US Fish and Wildlife Service declares 23 species now extinct


The US Fish and Wildlife Service has announced that it is declaring 23 species now extinct. The Federal Service has now said it wants to remove these 23 animals and plants from the endangered species list and consider them extinct because none of them can be found in the wild.

Over a million animals and plants would also disappear from the planet over the next 10 to 20 years.

In total to date, the extinction includes ten species of birds, including bats; the once common Illinois and Georgia freshwater mussels, and other species.

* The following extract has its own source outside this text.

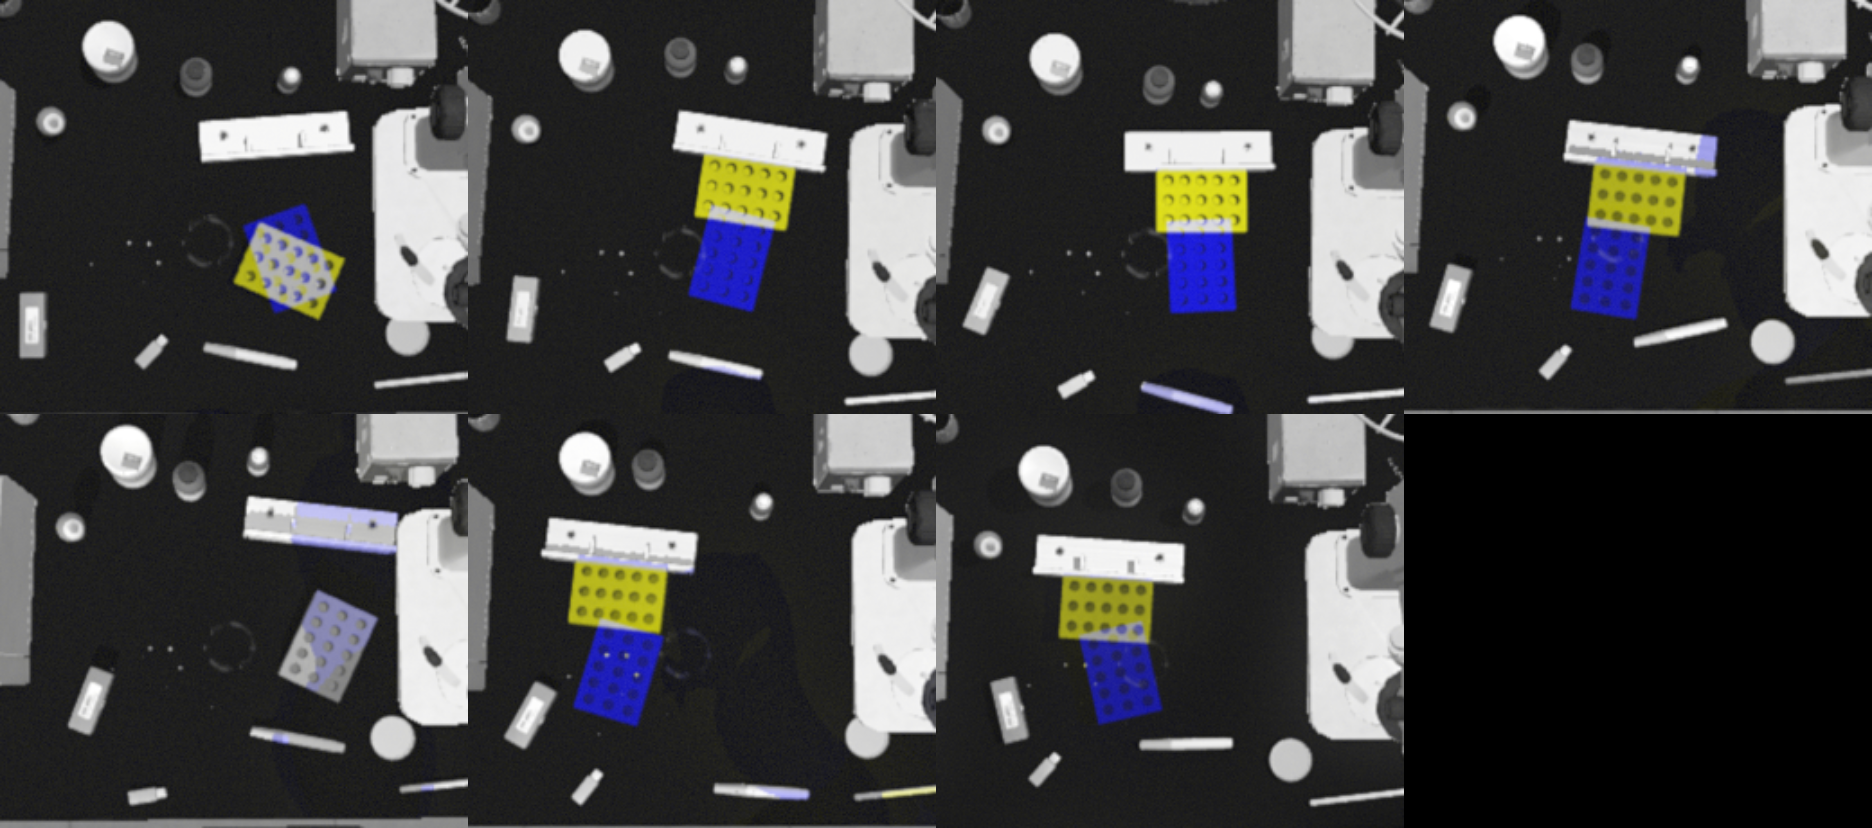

This accelerating extinction is a global event, as living animals and plants are dying due to global warming and the destruction of their habitats.

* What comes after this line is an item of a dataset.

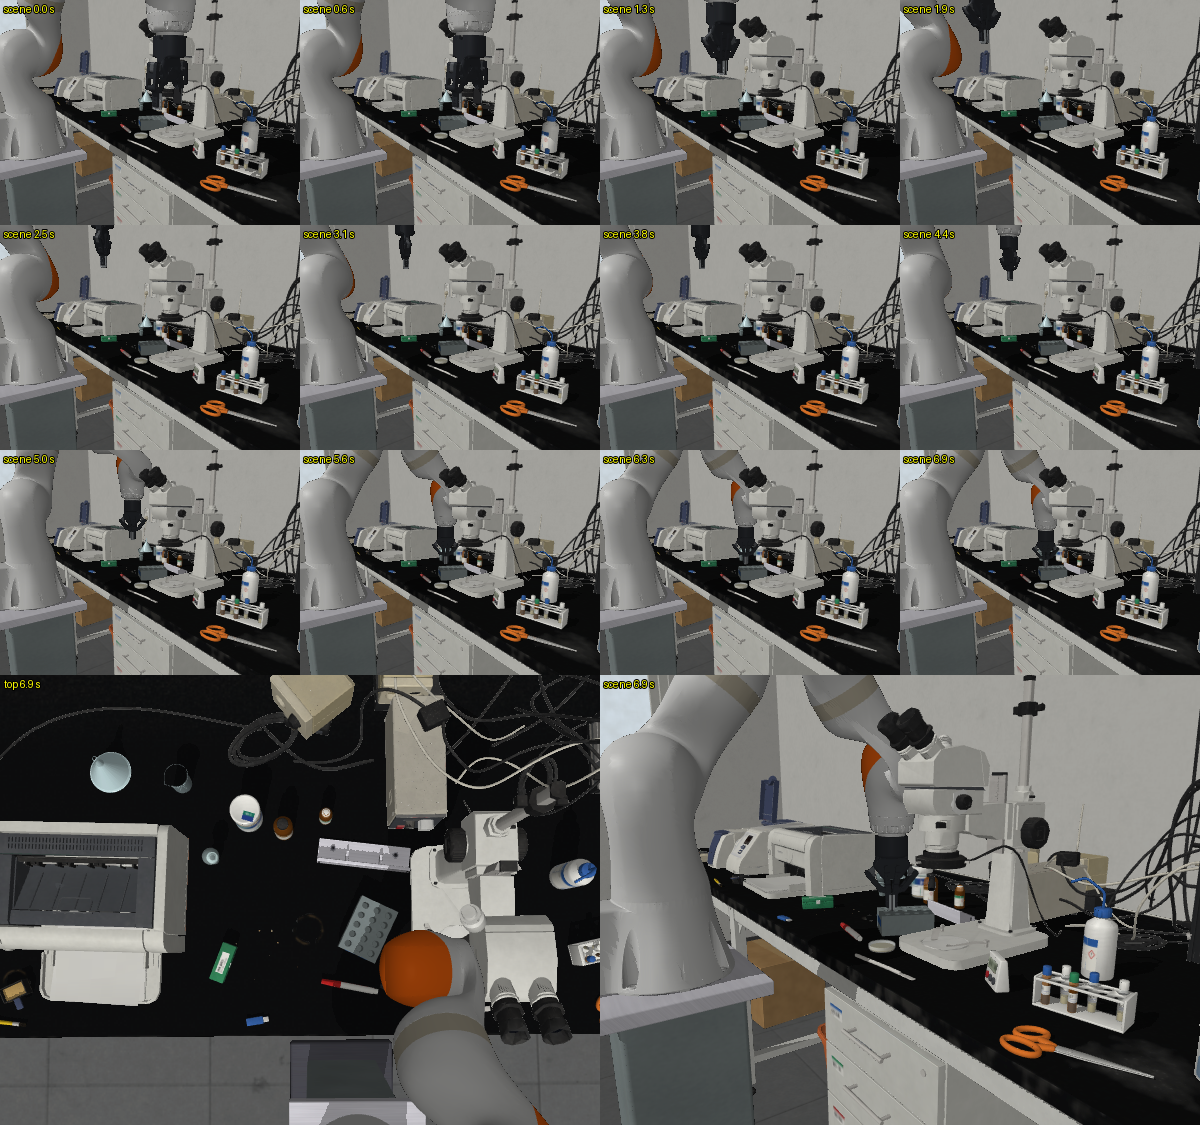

Today, the US Fish and Wildlife announced nearly $ 79.2 million in grants to help conserve and permanently protect nearly 56,000 acres of habitat for 55 listed and endangered species in 13 states per through the Cooperative Endangered Species Conservation Fund (CESCF). The grants will be matched with more than $ 49.3 million in partner funds.

“Using science as a guide, the Biden-Harris administration America the Beautiful is to pursue a collaborative and inclusive approach to conservation. The significant funding announced today strengthens our promise to conserve and restore US lands and waters for the common good, ” Home Secretary Deb Haaland said. “I applaud the Service’s continued efforts to work hand-in-hand with states and private landowners to improve habitat and connectivity.

Authorized by section 6 of the Endangered Species Act (ESA) and funded by the Land and Water Conservation Fund, CESCF grants contribute millions of dollars each year to support the implementing state and territorial programs to conserve and recover federally listed and endangered species on non-federal lands. . This approach to conservation, carried out in cooperation with states, voluntary landowners and local partners, promotes species conservation and economic development.

CESCF land acquisition funding to states is provided through two nationally competitive grant programs: the Subsidy program for the acquisition of salvaged land, which provides funding for habitat acquisition in support of recovery plans approved by the Service; and the Habitat Conservation Plan (PCH) Land Acquisition Grant Program, which provides funds to acquire habitat for listed and endangered species to complement conservation strategies from approved health professionals.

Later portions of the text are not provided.